Bir akşam Kerem ve karısı İnci, Demir, Karan ve Miray akşam yemeği ve biraz da eğlence için dışarı çıkmışlardı. Küçük Kerim de yine arkadaşında kalıyordu. Her kesin tek bir amacı vardı eğlenmek. Kerem çok önemli bir anlaşmayı imzalamıştı hatta bir gece önce toplantı için gittiği Kıbrıs tan geri gelmişti. Demir yeni bir davasını kazanmış ve Karan ile Miray da işinde çok başarılıydı. Bir grup arkadaş ve hepsi birbirinden başarışlıydı yani. Ve işte kutlama zamanıydı.
Masadaki iki kadında şahane gözüküyordu bu gece. İnci üzerine üç renkli bir elbise giymeyi tercih etmişti. Mavi, sütlü kahve ve toprak rengi. Yuvarlak yakası ve uzun kolları tam dizlerinin hizasında olan ve genç kadının tüm güzelliğini gözler önüne seren bol kesim bir elbise ile boy gösteriyordu. Kocasının haran bakışları ile daha da şahane gözüküyordu genç kadın çünkü kocasının bakışlarından dolayı yanakları al al olmuştu. Kulaklarında da adı gibi küçük inci küpeler yer alıyordu.

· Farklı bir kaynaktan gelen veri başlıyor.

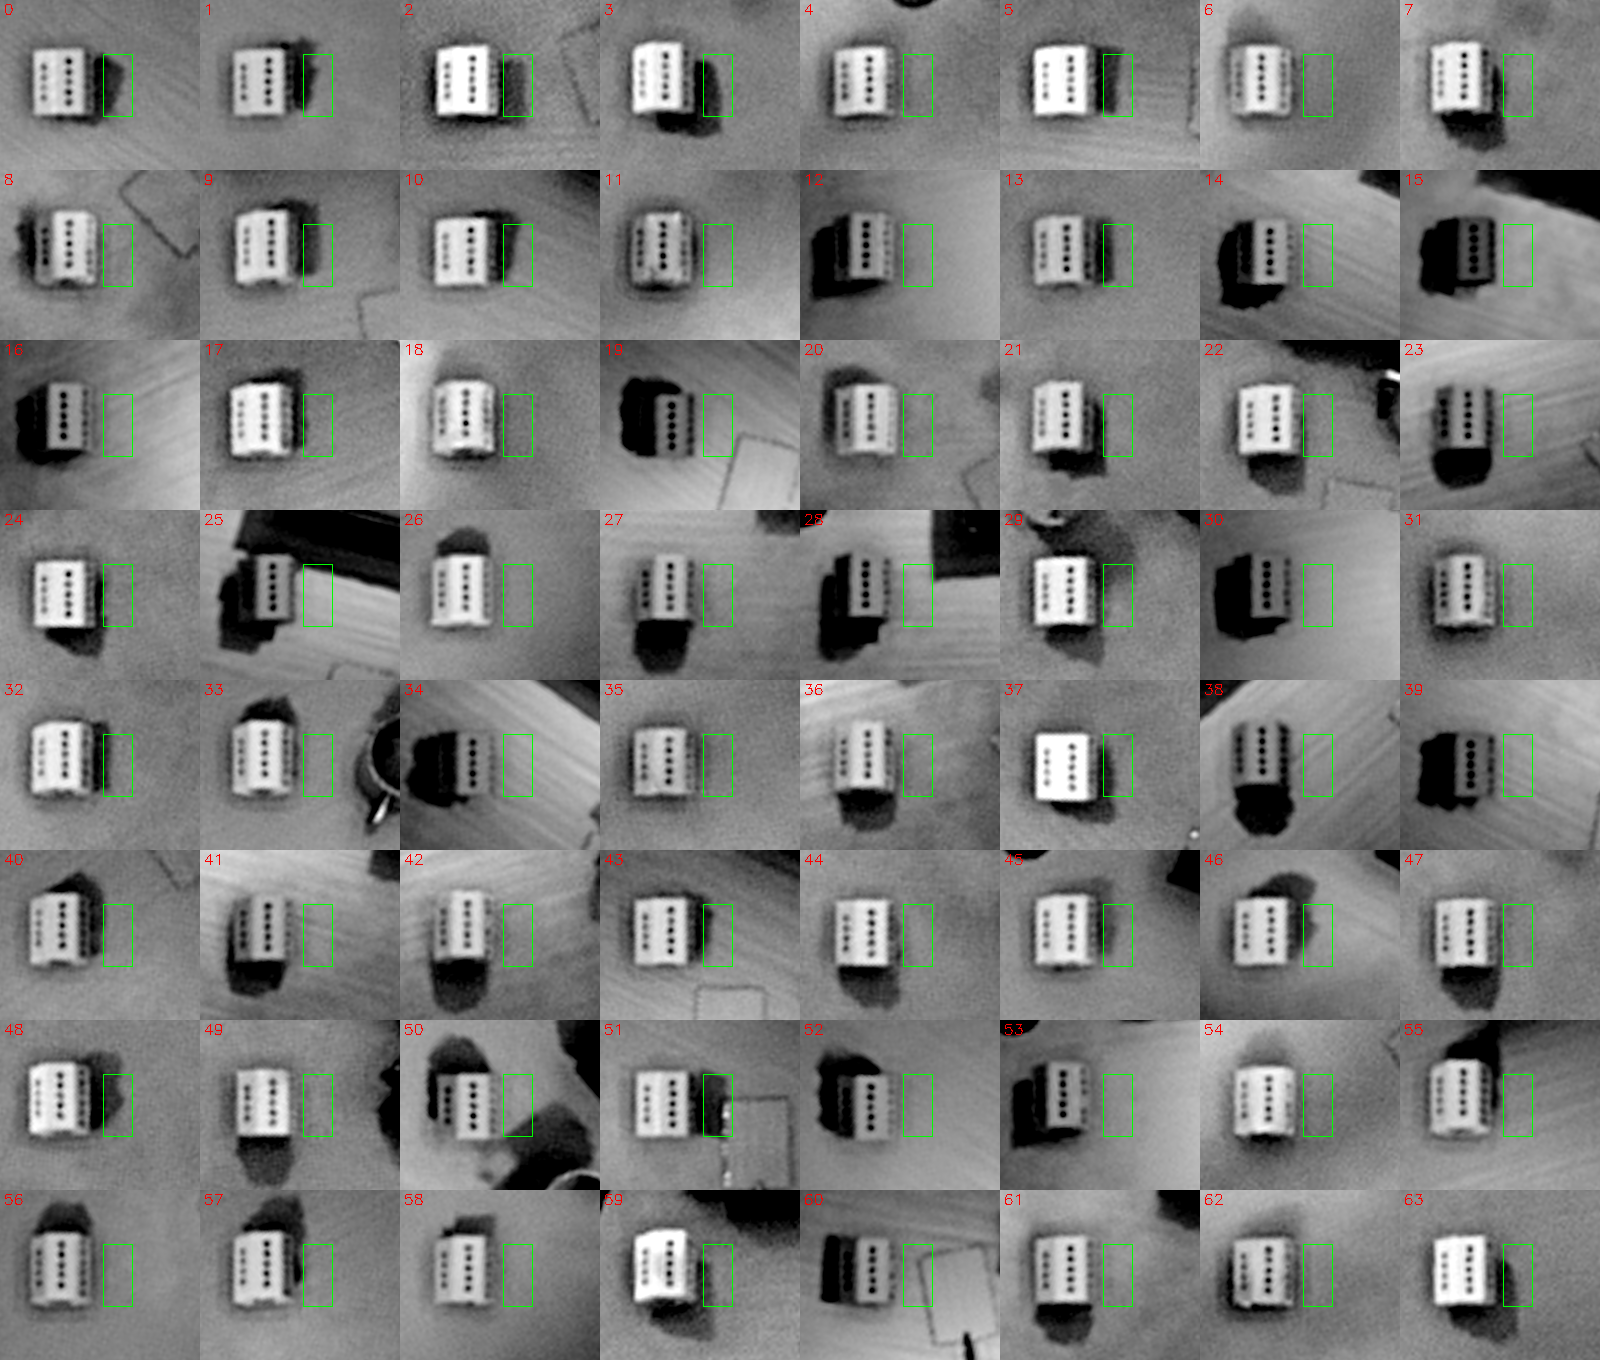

Miray da elbise tercih etmişti haliyle. Sonuçta lüks bir restoranda kutlama yemeğiydi. Yengesi gibi uzun kolu ve dizlerinin biraz üstünde biten bir elbise tercih etmişti. Ama onun elbisesi göğüslerinin arasına inen bir v yakaya sahipti. Siyah ve koyu gümüş renginde çizgiler ile desen verilmişti elbiseye. Aksesuar olarak da kalın bir siyah kemer elbiseyi tamamlıyordu. Ama genç kadın ayrıca iki sıralı siyak inci boncuklardan oluşan uzun bir kolyede ilave etmişti elbisesinin üzerine.
Genç bayanlara eşlik eden üç erkekte bu gece ayrıca bir yakışıklıydı. Kerem ve Karan siyah takım elbiseden yanayken Demir gri takımı tercih etmişti. Kerem aslında tam olarak karalar içindeydi. Gözleği ve kravatı da siyah renkti. Demir ile Karan ise Beyza gömlek seçmişti. Ve onlarda biraz daha rahat haldeydiler çünkü kravatları yoktu. Daha doğrusu sonradan kravatları çıkarmayı tercih etmişlerdi ve masada koyabilecekleri tek yerde Miray’ın omuz çantası olmuştu.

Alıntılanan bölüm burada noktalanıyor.